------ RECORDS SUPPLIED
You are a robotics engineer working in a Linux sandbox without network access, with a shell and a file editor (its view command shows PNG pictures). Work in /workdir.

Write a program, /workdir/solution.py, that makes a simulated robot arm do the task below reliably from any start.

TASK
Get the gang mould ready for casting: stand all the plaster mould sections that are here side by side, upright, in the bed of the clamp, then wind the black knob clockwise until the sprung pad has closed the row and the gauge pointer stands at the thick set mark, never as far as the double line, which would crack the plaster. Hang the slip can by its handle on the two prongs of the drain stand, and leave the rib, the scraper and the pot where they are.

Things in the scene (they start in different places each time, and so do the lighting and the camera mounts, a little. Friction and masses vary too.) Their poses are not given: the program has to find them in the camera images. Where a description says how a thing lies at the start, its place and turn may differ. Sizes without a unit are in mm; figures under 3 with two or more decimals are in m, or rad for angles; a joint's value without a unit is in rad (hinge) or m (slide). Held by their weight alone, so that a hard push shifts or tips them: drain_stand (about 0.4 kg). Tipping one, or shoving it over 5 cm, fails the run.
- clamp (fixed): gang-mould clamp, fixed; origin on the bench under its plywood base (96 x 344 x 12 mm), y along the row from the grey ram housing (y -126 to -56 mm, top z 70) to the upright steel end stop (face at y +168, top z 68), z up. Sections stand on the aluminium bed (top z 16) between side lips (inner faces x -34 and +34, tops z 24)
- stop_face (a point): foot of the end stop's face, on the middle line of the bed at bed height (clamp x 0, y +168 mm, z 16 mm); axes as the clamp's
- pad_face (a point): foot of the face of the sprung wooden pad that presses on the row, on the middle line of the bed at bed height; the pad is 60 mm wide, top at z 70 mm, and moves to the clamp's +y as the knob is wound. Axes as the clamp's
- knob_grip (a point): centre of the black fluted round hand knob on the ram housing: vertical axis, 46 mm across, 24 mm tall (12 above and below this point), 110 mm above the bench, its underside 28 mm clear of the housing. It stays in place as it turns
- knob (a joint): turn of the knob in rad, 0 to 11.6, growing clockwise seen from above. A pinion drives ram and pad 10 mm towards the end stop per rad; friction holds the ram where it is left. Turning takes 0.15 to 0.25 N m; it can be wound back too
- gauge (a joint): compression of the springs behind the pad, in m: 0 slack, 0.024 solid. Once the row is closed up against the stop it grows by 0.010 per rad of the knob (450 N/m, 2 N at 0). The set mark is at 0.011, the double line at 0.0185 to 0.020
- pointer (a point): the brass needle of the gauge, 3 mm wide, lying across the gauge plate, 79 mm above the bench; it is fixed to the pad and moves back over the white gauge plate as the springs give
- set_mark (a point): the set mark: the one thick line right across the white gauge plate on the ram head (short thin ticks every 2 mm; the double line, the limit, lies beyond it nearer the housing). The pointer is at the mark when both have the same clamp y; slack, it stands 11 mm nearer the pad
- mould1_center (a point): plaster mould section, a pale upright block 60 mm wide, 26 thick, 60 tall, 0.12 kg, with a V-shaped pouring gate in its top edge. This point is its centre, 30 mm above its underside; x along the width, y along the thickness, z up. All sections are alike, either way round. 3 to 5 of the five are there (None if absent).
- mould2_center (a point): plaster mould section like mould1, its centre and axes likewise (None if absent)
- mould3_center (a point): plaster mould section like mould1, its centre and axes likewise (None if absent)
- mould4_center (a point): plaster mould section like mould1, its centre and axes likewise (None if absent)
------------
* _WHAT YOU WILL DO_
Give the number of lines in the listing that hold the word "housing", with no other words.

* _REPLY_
3